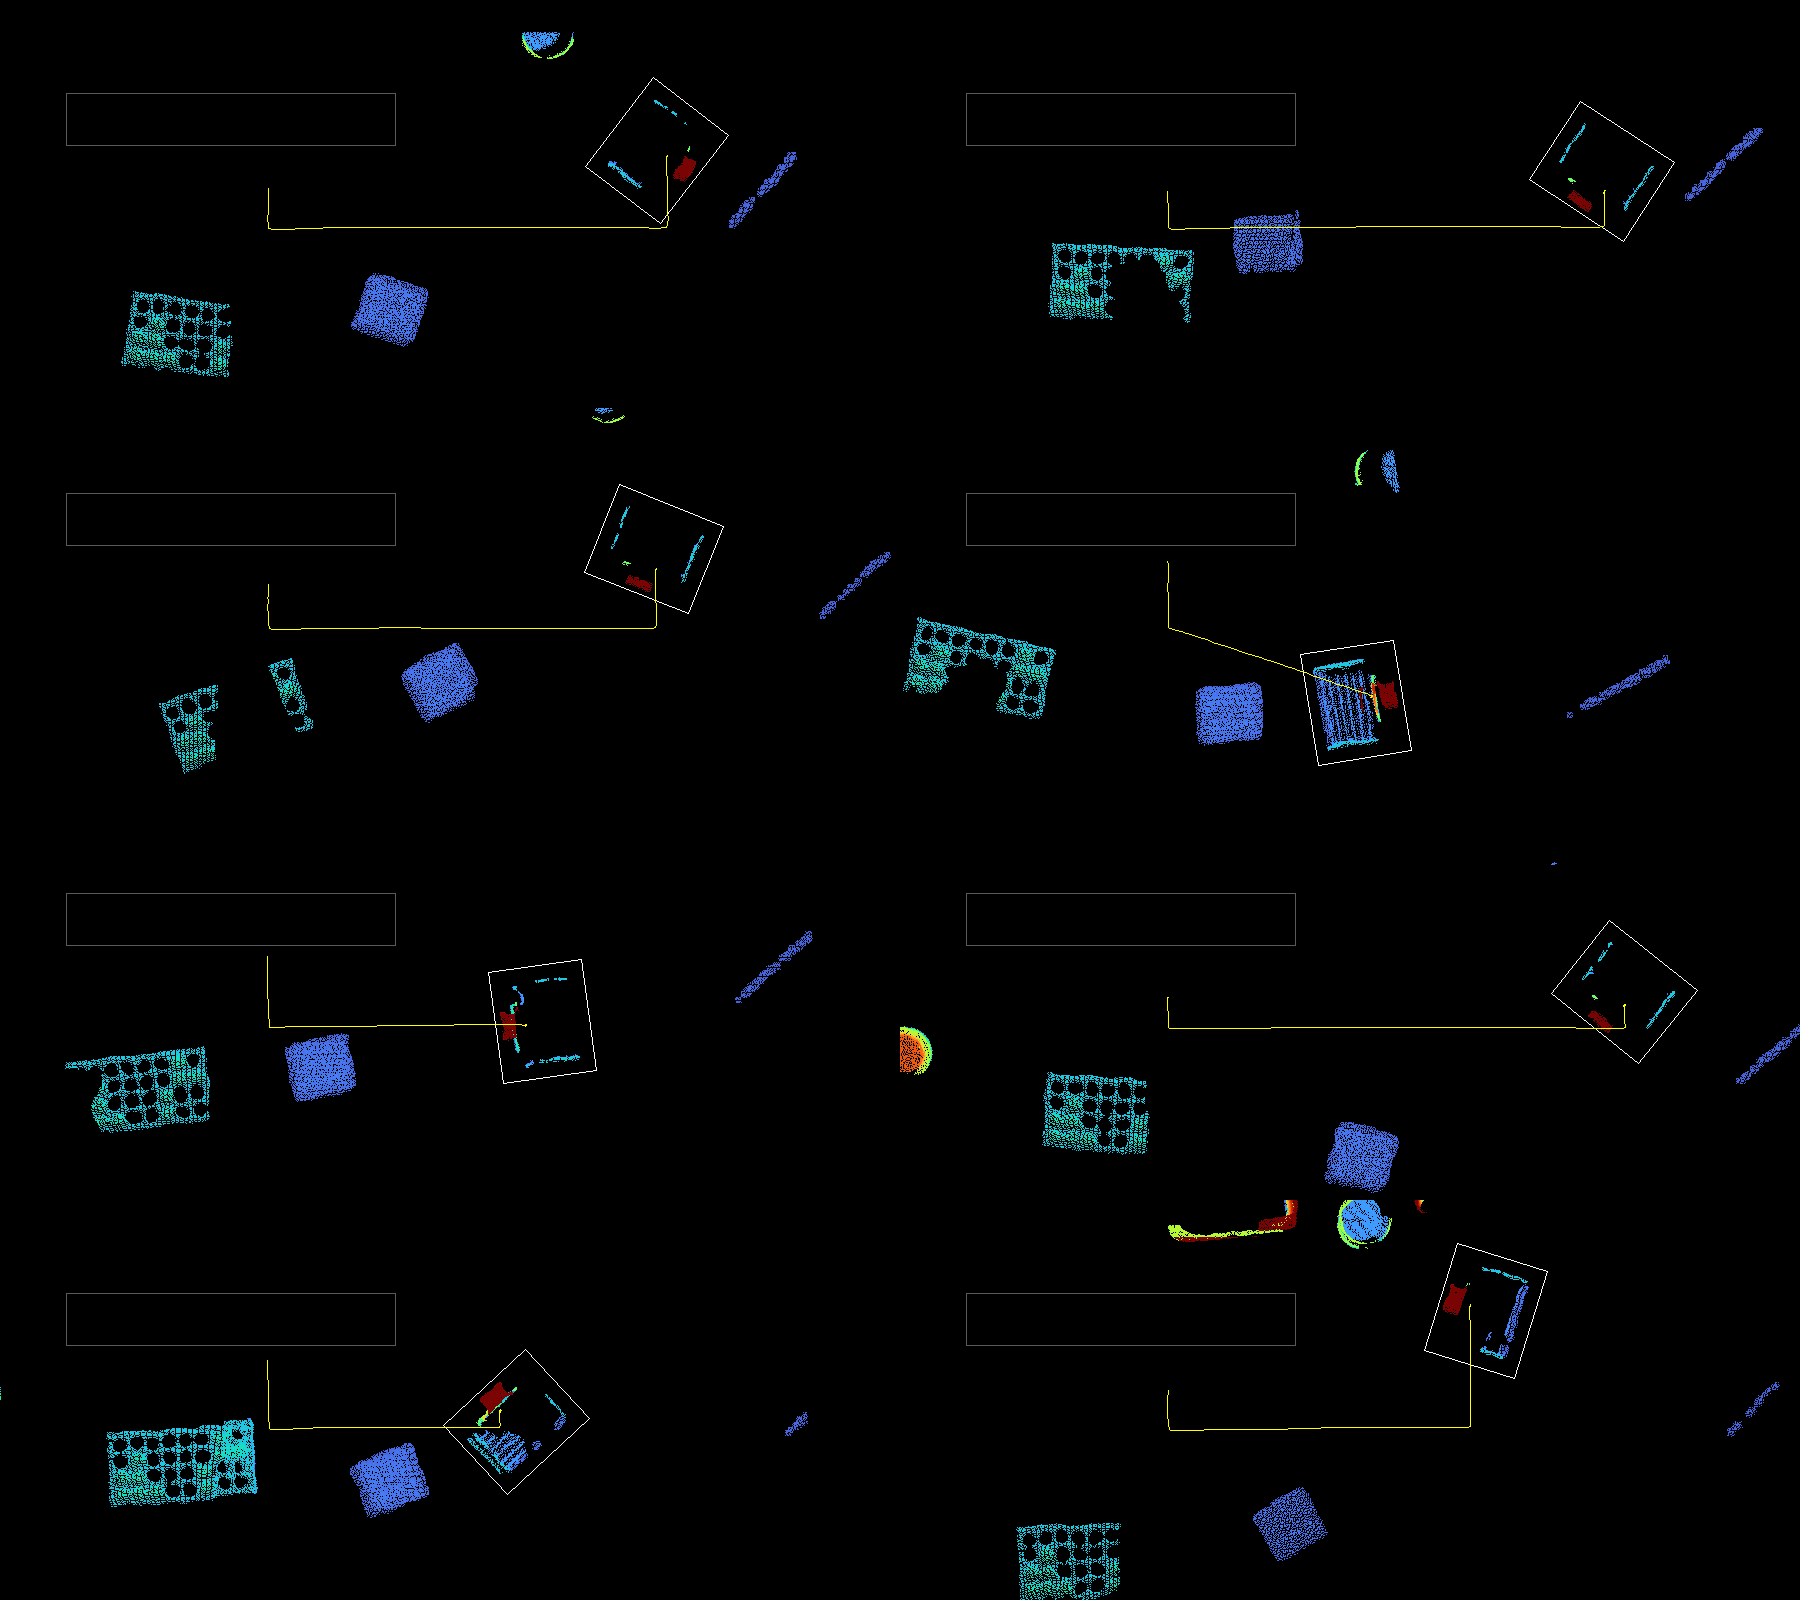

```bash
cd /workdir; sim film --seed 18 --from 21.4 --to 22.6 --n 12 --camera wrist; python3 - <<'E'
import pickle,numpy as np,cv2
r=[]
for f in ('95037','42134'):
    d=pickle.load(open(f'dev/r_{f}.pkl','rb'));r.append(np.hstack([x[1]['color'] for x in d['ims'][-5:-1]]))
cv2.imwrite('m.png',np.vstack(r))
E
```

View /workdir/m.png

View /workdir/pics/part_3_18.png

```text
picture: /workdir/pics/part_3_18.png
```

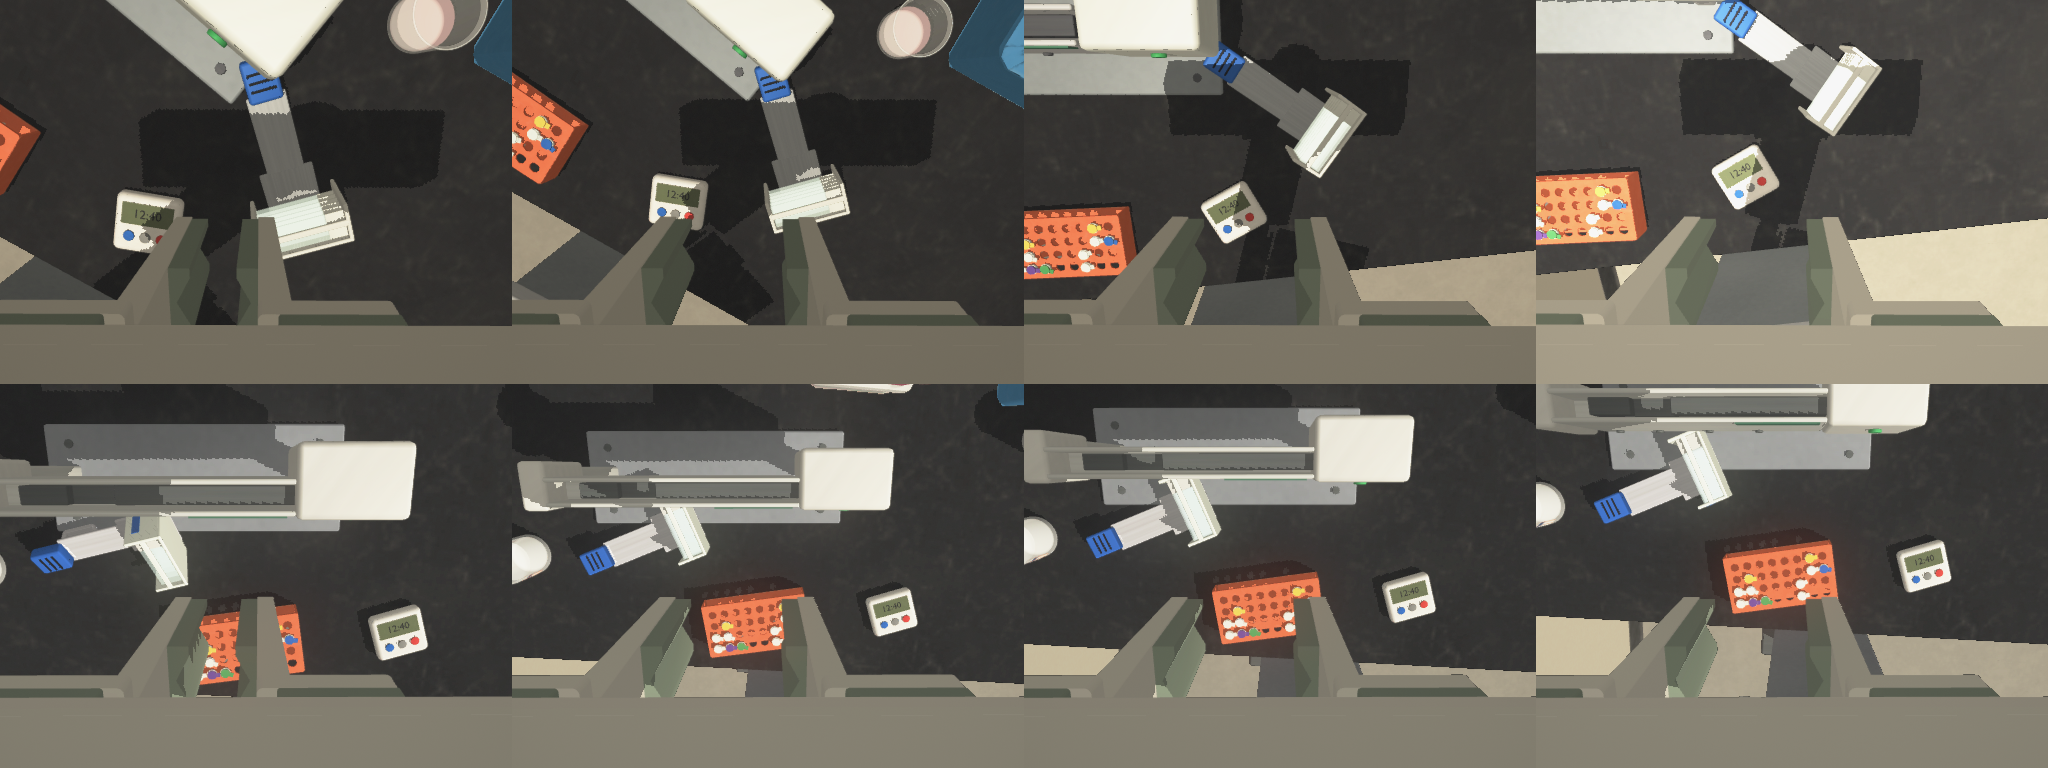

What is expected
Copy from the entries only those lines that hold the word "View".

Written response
View /workdir/m.png
View /workdir/pics/part_3_18.png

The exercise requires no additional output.